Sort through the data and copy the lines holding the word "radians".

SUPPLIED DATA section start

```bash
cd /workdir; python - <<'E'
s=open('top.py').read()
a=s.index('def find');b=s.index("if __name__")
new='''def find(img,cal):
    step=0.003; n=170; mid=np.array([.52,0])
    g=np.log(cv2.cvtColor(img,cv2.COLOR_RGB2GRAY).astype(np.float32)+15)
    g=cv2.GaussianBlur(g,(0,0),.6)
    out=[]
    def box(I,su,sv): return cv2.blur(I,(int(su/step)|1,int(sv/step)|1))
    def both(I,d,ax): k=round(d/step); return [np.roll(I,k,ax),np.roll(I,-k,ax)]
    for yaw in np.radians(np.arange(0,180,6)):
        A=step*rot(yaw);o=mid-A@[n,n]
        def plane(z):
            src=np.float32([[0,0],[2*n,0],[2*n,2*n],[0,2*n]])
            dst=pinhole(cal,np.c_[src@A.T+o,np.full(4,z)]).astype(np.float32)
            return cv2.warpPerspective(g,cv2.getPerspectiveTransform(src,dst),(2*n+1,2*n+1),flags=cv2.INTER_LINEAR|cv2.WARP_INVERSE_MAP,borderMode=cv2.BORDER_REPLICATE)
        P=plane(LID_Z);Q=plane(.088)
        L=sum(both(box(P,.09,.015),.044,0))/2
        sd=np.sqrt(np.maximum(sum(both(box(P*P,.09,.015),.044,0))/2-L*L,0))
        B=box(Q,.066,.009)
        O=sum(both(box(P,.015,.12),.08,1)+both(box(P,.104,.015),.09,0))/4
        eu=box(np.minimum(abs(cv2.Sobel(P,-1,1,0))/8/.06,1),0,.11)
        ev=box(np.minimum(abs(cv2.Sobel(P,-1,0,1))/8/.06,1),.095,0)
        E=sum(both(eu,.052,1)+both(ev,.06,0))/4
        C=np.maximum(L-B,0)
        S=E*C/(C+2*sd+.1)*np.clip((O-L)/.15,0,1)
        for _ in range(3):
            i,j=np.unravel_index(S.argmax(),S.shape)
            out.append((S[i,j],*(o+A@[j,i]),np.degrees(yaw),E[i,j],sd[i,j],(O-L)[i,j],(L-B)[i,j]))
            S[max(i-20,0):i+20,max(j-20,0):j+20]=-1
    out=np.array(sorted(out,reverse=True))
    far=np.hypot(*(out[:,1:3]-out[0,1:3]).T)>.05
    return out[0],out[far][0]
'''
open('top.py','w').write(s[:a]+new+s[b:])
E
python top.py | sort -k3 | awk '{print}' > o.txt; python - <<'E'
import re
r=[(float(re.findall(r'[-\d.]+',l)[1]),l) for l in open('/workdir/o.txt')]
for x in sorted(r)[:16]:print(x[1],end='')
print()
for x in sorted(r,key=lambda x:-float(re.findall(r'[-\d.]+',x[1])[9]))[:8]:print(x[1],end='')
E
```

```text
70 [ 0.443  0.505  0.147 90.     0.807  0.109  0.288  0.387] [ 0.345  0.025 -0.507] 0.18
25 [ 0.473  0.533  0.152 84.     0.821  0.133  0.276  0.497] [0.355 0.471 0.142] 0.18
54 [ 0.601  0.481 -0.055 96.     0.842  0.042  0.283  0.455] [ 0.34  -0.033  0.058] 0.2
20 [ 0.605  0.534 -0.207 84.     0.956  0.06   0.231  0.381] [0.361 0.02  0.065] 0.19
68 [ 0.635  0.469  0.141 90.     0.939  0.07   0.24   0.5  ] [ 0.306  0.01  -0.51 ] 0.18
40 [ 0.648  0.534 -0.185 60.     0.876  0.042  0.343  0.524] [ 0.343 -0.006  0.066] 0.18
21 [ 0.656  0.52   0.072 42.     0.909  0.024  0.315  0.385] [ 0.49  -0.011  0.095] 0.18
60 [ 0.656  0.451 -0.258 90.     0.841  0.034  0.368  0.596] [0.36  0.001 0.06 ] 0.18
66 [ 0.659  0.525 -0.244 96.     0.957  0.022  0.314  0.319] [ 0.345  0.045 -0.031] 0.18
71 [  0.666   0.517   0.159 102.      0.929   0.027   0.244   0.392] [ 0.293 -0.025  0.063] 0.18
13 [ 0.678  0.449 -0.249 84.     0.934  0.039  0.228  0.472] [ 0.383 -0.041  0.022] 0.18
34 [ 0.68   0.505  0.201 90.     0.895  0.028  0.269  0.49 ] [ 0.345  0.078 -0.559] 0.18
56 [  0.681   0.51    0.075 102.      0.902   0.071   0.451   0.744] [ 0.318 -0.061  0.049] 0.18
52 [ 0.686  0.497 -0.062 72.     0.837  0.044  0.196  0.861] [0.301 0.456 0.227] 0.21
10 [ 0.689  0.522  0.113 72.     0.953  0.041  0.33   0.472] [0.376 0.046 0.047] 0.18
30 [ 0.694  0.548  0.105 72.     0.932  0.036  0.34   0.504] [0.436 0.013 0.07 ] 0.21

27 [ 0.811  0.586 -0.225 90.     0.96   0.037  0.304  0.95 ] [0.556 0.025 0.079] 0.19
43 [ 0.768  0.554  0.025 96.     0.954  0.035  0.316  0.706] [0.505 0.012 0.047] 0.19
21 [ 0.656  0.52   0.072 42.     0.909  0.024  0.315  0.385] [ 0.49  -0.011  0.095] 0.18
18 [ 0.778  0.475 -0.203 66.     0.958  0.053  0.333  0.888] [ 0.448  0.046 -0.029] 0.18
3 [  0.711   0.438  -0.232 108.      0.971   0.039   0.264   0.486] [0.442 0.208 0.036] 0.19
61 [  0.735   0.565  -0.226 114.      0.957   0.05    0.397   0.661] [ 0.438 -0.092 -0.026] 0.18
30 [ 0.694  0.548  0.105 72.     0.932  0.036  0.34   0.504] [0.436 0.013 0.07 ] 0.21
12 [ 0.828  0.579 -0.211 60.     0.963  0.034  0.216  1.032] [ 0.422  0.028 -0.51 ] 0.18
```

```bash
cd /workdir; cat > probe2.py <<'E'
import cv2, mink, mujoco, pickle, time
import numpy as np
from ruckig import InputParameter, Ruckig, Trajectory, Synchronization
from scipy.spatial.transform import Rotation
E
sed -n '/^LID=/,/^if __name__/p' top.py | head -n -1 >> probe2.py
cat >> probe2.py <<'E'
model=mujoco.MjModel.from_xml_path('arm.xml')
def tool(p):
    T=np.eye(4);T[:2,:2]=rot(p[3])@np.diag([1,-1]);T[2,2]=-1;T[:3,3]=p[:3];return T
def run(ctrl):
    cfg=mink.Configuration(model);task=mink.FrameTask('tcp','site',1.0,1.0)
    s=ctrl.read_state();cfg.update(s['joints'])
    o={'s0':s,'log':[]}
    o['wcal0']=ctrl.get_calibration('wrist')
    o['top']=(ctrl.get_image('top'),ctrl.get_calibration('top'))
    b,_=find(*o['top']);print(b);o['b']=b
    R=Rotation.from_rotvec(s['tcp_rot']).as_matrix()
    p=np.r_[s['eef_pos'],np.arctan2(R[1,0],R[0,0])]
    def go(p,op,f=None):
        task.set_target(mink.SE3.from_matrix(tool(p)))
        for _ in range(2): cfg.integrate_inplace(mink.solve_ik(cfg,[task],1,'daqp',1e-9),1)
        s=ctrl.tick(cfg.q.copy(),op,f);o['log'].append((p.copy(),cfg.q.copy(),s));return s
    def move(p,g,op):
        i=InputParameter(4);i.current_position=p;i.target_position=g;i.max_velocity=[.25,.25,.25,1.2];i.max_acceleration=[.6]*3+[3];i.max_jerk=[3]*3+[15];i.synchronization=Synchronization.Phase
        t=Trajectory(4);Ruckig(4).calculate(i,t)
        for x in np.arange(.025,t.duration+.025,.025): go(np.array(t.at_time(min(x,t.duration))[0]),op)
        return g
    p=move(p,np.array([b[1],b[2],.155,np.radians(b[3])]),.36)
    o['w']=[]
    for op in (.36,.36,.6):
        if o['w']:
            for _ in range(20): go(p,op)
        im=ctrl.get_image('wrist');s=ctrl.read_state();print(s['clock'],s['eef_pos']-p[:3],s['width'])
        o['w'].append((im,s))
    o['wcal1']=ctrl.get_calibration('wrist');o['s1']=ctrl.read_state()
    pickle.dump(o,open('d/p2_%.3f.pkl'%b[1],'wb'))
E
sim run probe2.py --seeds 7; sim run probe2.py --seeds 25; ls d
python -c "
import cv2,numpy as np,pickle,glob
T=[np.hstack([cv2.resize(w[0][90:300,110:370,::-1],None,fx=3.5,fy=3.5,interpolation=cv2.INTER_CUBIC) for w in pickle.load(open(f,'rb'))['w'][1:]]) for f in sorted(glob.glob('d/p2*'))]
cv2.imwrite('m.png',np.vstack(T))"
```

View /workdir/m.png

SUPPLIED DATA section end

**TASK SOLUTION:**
    for yaw in np.radians(np.arange(0,180,6)):
    p=move(p,np.array([b[1],b[2],.155,np.radians(b[3])]),.36)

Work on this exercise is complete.